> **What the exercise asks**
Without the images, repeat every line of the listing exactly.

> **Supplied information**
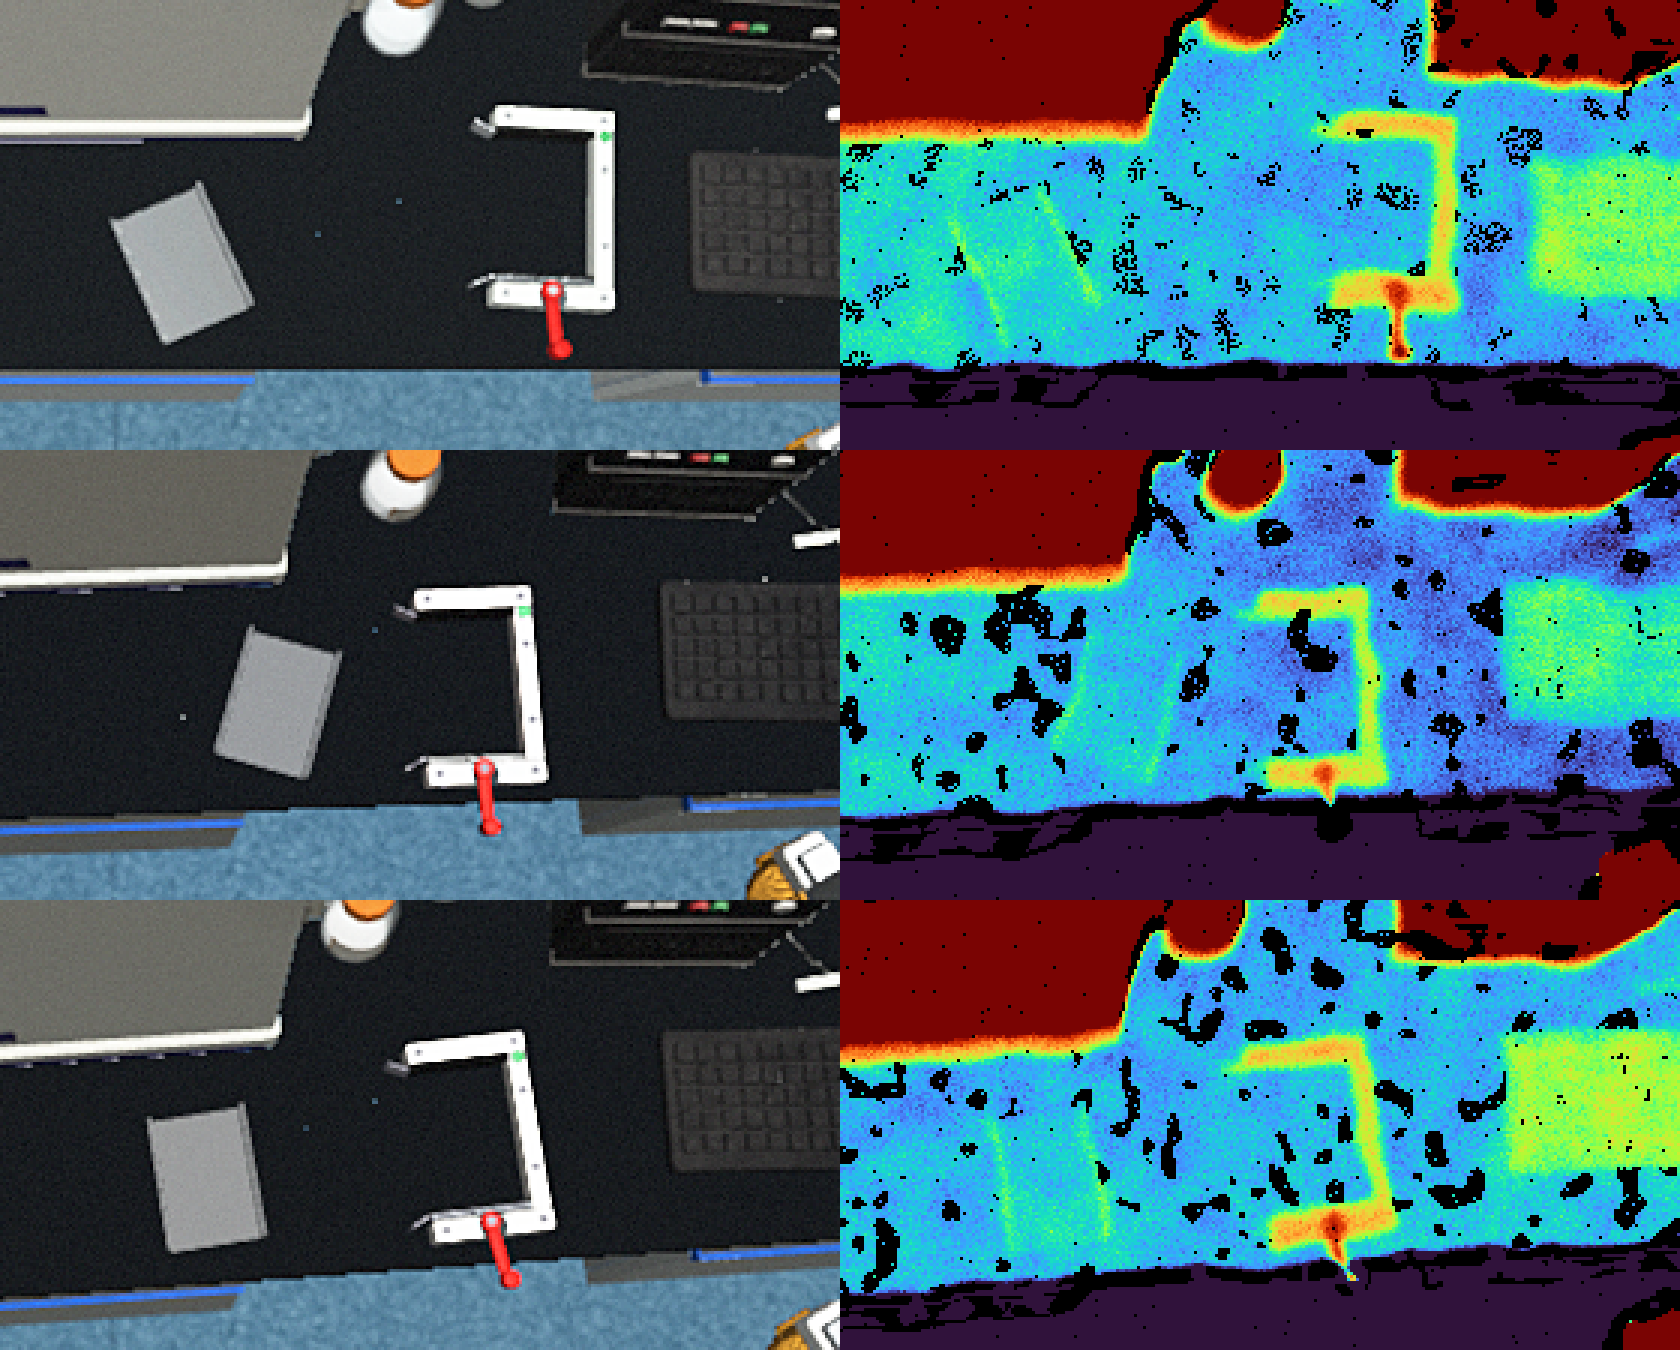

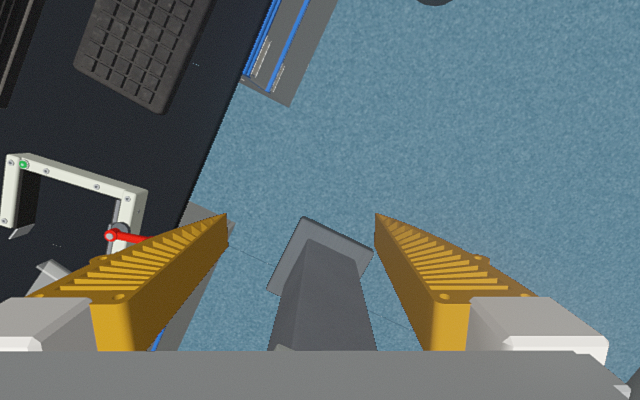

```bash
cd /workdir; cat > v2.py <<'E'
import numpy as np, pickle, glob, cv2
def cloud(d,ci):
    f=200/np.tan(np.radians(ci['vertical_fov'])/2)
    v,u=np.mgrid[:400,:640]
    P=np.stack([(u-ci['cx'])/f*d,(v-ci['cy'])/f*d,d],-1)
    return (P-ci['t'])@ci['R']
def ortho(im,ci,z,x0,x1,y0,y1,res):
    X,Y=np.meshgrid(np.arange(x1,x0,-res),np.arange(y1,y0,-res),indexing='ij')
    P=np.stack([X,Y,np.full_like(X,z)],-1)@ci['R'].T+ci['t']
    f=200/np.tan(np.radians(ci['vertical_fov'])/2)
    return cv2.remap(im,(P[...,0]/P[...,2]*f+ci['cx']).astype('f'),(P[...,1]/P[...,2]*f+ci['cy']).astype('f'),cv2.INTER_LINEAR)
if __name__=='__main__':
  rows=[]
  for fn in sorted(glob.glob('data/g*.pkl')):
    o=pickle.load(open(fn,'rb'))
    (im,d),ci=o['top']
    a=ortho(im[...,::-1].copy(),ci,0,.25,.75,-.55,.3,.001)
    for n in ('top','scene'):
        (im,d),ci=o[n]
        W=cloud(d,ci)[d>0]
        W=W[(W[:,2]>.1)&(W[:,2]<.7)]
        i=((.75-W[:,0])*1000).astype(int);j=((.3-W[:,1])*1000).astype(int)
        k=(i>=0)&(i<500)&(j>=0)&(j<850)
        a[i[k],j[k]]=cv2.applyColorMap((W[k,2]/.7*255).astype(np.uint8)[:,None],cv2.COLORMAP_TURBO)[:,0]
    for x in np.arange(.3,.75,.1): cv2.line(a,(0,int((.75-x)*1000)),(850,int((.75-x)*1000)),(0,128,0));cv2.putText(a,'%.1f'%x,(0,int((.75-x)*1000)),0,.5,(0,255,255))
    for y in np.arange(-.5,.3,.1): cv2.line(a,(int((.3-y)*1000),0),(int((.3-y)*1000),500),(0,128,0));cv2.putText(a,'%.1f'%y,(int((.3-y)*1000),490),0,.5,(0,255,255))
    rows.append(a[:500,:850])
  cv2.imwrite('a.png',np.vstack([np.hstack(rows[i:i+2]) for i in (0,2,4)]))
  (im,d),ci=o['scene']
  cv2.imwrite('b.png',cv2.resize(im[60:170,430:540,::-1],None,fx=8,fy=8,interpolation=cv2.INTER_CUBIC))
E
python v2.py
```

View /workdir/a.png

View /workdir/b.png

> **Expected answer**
```bash
cd /workdir; cat > v2.py <<'E'
import numpy as np, pickle, glob, cv2
def cloud(d,ci):
    f=200/np.tan(np.radians(ci['vertical_fov'])/2)
    v,u=np.mgrid[:400,:640]
    P=np.stack([(u-ci['cx'])/f*d,(v-ci['cy'])/f*d,d],-1)
    return (P-ci['t'])@ci['R']
def ortho(im,ci,z,x0,x1,y0,y1,res):
    X,Y=np.meshgrid(np.arange(x1,x0,-res),np.arange(y1,y0,-res),indexing='ij')
    P=np.stack([X,Y,np.full_like(X,z)],-1)@ci['R'].T+ci['t']
    f=200/np.tan(np.radians(ci['vertical_fov'])/2)
    return cv2.remap(im,(P[...,0]/P[...,2]*f+ci['cx']).astype('f'),(P[...,1]/P[...,2]*f+ci['cy']).astype('f'),cv2.INTER_LINEAR)
if __name__=='__main__':
  rows=[]
  for fn in sorted(glob.glob('data/g*.pkl')):
    o=pickle.load(open(fn,'rb'))
    (im,d),ci=o['top']
    a=ortho(im[...,::-1].copy(),ci,0,.25,.75,-.55,.3,.001)
    for n in ('top','scene'):
        (im,d),ci=o[n]
        W=cloud(d,ci)[d>0]
        W=W[(W[:,2]>.1)&(W[:,2]<.7)]
        i=((.75-W[:,0])*1000).astype(int);j=((.3-W[:,1])*1000).astype(int)
        k=(i>=0)&(i<500)&(j>=0)&(j<850)
        a[i[k],j[k]]=cv2.applyColorMap((W[k,2]/.7*255).astype(np.uint8)[:,None],cv2.COLORMAP_TURBO)[:,0]
    for x in np.arange(.3,.75,.1): cv2.line(a,(0,int((.75-x)*1000)),(850,int((.75-x)*1000)),(0,128,0));cv2.putText(a,'%.1f'%x,(0,int((.75-x)*1000)),0,.5,(0,255,255))
    for y in np.arange(-.5,.3,.1): cv2.line(a,(int((.3-y)*1000),0),(int((.3-y)*1000),500),(0,128,0));cv2.putText(a,'%.1f'%y,(int((.3-y)*1000),490),0,.5,(0,255,255))
    rows.append(a[:500,:850])
  cv2.imwrite('a.png',np.vstack([np.hstack(rows[i:i+2]) for i in (0,2,4)]))
  (im,d),ci=o['scene']
  cv2.imwrite('b.png',cv2.resize(im[60:170,430:540,::-1],None,fx=8,fy=8,interpolation=cv2.INTER_CUBIC))
E
python v2.py
```

View /workdir/a.png

View /workdir/b.png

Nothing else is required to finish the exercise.